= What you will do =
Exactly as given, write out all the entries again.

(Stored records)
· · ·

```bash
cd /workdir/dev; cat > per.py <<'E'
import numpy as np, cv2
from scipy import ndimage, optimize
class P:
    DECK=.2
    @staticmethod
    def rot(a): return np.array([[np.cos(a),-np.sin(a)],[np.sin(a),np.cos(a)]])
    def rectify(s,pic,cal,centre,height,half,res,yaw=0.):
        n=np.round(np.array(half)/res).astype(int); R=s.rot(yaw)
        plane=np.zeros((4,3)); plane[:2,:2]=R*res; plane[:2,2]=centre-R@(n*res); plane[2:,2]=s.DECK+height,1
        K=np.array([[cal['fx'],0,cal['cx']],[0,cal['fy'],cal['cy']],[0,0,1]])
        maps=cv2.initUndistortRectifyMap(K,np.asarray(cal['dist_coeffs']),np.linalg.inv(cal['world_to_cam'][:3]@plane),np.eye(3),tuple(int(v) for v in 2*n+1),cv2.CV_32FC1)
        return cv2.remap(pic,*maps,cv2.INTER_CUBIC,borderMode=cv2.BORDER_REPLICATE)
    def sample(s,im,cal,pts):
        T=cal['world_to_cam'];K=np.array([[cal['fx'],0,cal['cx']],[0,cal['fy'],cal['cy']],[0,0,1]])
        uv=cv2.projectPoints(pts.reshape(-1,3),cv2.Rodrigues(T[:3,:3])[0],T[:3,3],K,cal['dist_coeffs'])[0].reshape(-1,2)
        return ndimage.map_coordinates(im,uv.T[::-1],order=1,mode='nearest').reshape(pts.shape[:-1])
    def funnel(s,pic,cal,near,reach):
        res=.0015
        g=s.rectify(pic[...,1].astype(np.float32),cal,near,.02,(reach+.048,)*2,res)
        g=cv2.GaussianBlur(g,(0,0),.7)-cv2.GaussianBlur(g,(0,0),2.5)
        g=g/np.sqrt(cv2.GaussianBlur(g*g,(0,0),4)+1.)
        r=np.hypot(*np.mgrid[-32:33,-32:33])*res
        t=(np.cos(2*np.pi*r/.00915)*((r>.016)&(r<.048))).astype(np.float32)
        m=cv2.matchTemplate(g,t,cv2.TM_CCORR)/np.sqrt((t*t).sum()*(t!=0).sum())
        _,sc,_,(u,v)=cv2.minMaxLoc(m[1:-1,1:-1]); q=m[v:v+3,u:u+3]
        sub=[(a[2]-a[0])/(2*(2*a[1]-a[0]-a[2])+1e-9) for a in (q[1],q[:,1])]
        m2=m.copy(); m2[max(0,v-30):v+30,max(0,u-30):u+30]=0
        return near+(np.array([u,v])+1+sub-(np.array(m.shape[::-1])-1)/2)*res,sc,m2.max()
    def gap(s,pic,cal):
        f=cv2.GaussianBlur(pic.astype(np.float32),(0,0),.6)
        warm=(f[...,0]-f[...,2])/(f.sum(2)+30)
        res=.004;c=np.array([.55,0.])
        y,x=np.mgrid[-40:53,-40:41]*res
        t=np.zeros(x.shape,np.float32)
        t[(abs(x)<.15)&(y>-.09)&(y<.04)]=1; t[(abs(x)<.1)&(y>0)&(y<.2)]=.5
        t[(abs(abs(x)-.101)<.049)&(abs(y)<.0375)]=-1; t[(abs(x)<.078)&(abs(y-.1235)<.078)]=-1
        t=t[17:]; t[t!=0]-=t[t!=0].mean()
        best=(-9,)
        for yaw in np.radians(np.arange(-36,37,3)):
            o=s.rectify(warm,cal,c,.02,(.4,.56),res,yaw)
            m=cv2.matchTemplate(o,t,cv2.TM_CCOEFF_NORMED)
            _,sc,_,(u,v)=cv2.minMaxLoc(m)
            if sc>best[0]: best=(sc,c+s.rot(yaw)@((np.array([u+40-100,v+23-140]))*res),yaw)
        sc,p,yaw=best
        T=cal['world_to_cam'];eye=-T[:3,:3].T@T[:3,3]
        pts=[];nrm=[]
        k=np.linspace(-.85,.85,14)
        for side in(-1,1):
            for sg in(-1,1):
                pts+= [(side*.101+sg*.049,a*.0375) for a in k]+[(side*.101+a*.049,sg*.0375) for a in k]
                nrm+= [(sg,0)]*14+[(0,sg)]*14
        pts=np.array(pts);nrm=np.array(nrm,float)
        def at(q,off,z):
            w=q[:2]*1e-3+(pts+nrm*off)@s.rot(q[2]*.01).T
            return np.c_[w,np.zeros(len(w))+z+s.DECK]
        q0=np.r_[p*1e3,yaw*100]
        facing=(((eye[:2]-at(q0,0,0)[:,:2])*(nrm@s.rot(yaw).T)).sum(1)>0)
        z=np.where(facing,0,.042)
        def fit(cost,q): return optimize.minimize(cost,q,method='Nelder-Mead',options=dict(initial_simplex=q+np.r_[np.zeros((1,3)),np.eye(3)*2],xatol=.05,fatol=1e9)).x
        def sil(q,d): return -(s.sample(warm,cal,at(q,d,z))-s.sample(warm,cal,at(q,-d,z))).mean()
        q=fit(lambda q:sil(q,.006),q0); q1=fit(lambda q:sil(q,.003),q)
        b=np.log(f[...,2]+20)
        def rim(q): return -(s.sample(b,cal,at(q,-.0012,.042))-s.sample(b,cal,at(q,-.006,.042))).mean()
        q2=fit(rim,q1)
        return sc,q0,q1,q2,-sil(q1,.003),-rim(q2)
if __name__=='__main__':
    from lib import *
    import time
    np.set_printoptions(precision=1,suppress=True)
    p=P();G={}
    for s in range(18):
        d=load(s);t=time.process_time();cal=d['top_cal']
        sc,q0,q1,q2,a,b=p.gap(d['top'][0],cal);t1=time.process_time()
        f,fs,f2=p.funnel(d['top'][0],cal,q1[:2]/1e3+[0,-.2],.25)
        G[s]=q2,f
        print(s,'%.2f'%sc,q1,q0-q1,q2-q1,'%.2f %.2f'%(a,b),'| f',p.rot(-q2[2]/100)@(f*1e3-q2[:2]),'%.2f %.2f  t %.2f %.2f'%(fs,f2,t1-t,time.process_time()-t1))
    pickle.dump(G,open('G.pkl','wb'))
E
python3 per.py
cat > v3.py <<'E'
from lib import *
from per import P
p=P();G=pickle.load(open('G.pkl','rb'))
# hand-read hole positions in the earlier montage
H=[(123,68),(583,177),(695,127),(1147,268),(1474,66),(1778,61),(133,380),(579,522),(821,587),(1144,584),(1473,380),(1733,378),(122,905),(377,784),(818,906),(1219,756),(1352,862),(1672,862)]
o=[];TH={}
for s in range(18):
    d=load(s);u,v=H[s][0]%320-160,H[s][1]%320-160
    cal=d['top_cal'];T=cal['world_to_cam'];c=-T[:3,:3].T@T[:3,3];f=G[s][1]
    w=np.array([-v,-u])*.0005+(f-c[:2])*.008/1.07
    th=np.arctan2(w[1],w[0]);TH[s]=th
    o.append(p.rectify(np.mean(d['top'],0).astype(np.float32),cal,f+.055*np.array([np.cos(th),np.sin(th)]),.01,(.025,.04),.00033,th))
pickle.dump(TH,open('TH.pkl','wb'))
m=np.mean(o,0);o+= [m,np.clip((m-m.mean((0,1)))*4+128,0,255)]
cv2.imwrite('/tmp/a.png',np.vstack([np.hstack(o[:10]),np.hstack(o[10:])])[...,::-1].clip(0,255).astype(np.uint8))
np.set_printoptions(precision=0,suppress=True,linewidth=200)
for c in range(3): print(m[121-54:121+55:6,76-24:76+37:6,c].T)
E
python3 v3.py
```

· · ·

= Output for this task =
```bash
cd /workdir/dev; cat > per.py <<'E'
import numpy as np, cv2
from scipy import ndimage, optimize
class P:
    DECK=.2
    @staticmethod
    def rot(a): return np.array([[np.cos(a),-np.sin(a)],[np.sin(a),np.cos(a)]])
    def rectify(s,pic,cal,centre,height,half,res,yaw=0.):
        n=np.round(np.array(half)/res).astype(int); R=s.rot(yaw)
        plane=np.zeros((4,3)); plane[:2,:2]=R*res; plane[:2,2]=centre-R@(n*res); plane[2:,2]=s.DECK+height,1
        K=np.array([[cal['fx'],0,cal['cx']],[0,cal['fy'],cal['cy']],[0,0,1]])
        maps=cv2.initUndistortRectifyMap(K,np.asarray(cal['dist_coeffs']),np.linalg.inv(cal['world_to_cam'][:3]@plane),np.eye(3),tuple(int(v) for v in 2*n+1),cv2.CV_32FC1)
        return cv2.remap(pic,*maps,cv2.INTER_CUBIC,borderMode=cv2.BORDER_REPLICATE)
    def sample(s,im,cal,pts):
        T=cal['world_to_cam'];K=np.array([[cal['fx'],0,cal['cx']],[0,cal['fy'],cal['cy']],[0,0,1]])
        uv=cv2.projectPoints(pts.reshape(-1,3),cv2.Rodrigues(T[:3,:3])[0],T[:3,3],K,cal['dist_coeffs'])[0].reshape(-1,2)
        return ndimage.map_coordinates(im,uv.T[::-1],order=1,mode='nearest').reshape(pts.shape[:-1])
    def funnel(s,pic,cal,near,reach):
        res=.0015
        g=s.rectify(pic[...,1].astype(np.float32),cal,near,.02,(reach+.048,)*2,res)
        g=cv2.GaussianBlur(g,(0,0),.7)-cv2.GaussianBlur(g,(0,0),2.5)
        g=g/np.sqrt(cv2.GaussianBlur(g*g,(0,0),4)+1.)
        r=np.hypot(*np.mgrid[-32:33,-32:33])*res
        t=(np.cos(2*np.pi*r/.00915)*((r>.016)&(r<.048))).astype(np.float32)
        m=cv2.matchTemplate(g,t,cv2.TM_CCORR)/np.sqrt((t*t).sum()*(t!=0).sum())
        _,sc,_,(u,v)=cv2.minMaxLoc(m[1:-1,1:-1]); q=m[v:v+3,u:u+3]
        sub=[(a[2]-a[0])/(2*(2*a[1]-a[0]-a[2])+1e-9) for a in (q[1],q[:,1])]
        m2=m.copy(); m2[max(0,v-30):v+30,max(0,u-30):u+30]=0
        return near+(np.array([u,v])+1+sub-(np.array(m.shape[::-1])-1)/2)*res,sc,m2.max()
    def gap(s,pic,cal):
        f=cv2.GaussianBlur(pic.astype(np.float32),(0,0),.6)
        warm=(f[...,0]-f[...,2])/(f.sum(2)+30)
        res=.004;c=np.array([.55,0.])
        y,x=np.mgrid[-40:53,-40:41]*res
        t=np.zeros(x.shape,np.float32)
        t[(abs(x)<.15)&(y>-.09)&(y<.04)]=1; t[(abs(x)<.1)&(y>0)&(y<.2)]=.5
        t[(abs(abs(x)-.101)<.049)&(abs(y)<.0375)]=-1; t[(abs(x)<.078)&(abs(y-.1235)<.078)]=-1
        t=t[17:]; t[t!=0]-=t[t!=0].mean()
        best=(-9,)
        for yaw in np.radians(np.arange(-36,37,3)):
            o=s.rectify(warm,cal,c,.02,(.4,.56),res,yaw)
            m=cv2.matchTemplate(o,t,cv2.TM_CCOEFF_NORMED)
            _,sc,_,(u,v)=cv2.minMaxLoc(m)
            if sc>best[0]: best=(sc,c+s.rot(yaw)@((np.array([u+40-100,v+23-140]))*res),yaw)
        sc,p,yaw=best
        T=cal['world_to_cam'];eye=-T[:3,:3].T@T[:3,3]
        pts=[];nrm=[]
        k=np.linspace(-.85,.85,14)
        for side in(-1,1):
            for sg in(-1,1):
                pts+= [(side*.101+sg*.049,a*.0375) for a in k]+[(side*.101+a*.049,sg*.0375) for a in k]
                nrm+= [(sg,0)]*14+[(0,sg)]*14
        pts=np.array(pts);nrm=np.array(nrm,float)
        def at(q,off,z):
            w=q[:2]*1e-3+(pts+nrm*off)@s.rot(q[2]*.01).T
            return np.c_[w,np.zeros(len(w))+z+s.DECK]
        q0=np.r_[p*1e3,yaw*100]
        facing=(((eye[:2]-at(q0,0,0)[:,:2])*(nrm@s.rot(yaw).T)).sum(1)>0)
        z=np.where(facing,0,.042)
        def fit(cost,q): return optimize.minimize(cost,q,method='Nelder-Mead',options=dict(initial_simplex=q+np.r_[np.zeros((1,3)),np.eye(3)*2],xatol=.05,fatol=1e9)).x
        def sil(q,d): return -(s.sample(warm,cal,at(q,d,z))-s.sample(warm,cal,at(q,-d,z))).mean()
        q=fit(lambda q:sil(q,.006),q0); q1=fit(lambda q:sil(q,.003),q)
        b=np.log(f[...,2]+20)
        def rim(q): return -(s.sample(b,cal,at(q,-.0012,.042))-s.sample(b,cal,at(q,-.006,.042))).mean()
        q2=fit(rim,q1)
        return sc,q0,q1,q2,-sil(q1,.003),-rim(q2)
if __name__=='__main__':
    from lib import *
    import time
    np.set_printoptions(precision=1,suppress=True)
    p=P();G={}
    for s in range(18):
        d=load(s);t=time.process_time();cal=d['top_cal']
        sc,q0,q1,q2,a,b=p.gap(d['top'][0],cal);t1=time.process_time()
        f,fs,f2=p.funnel(d['top'][0],cal,q1[:2]/1e3+[0,-.2],.25)
        G[s]=q2,f
        print(s,'%.2f'%sc,q1,q0-q1,q2-q1,'%.2f %.2f'%(a,b),'| f',p.rot(-q2[2]/100)@(f*1e3-q2[:2]),'%.2f %.2f  t %.2f %.2f'%(fs,f2,t1-t,time.process_time()-t1))
    pickle.dump(G,open('G.pkl','wb'))
E
python3 per.py
cat > v3.py <<'E'
from lib import *
from per import P
p=P();G=pickle.load(open('G.pkl','rb'))
# hand-read hole positions in the earlier montage
H=[(123,68),(583,177),(695,127),(1147,268),(1474,66),(1778,61),(133,380),(579,522),(821,587),(1144,584),(1473,380),(1733,378),(122,905),(377,784),(818,906),(1219,756),(1352,862),(1672,862)]
o=[];TH={}
for s in range(18):
    d=load(s);u,v=H[s][0]%320-160,H[s][1]%320-160
    cal=d['top_cal'];T=cal['world_to_cam'];c=-T[:3,:3].T@T[:3,3];f=G[s][1]
    w=np.array([-v,-u])*.0005+(f-c[:2])*.008/1.07
    th=np.arctan2(w[1],w[0]);TH[s]=th
    o.append(p.rectify(np.mean(d['top'],0).astype(np.float32),cal,f+.055*np.array([np.cos(th),np.sin(th)]),.01,(.025,.04),.00033,th))
pickle.dump(TH,open('TH.pkl','wb'))
m=np.mean(o,0);o+= [m,np.clip((m-m.mean((0,1)))*4+128,0,255)]
cv2.imwrite('/tmp/a.png',np.vstack([np.hstack(o[:10]),np.hstack(o[10:])])[...,::-1].clip(0,255).astype(np.uint8))
np.set_printoptions(precision=0,suppress=True,linewidth=200)
for c in range(3): print(m[121-54:121+55:6,76-24:76+37:6,c].T)
E
python3 v3.py
```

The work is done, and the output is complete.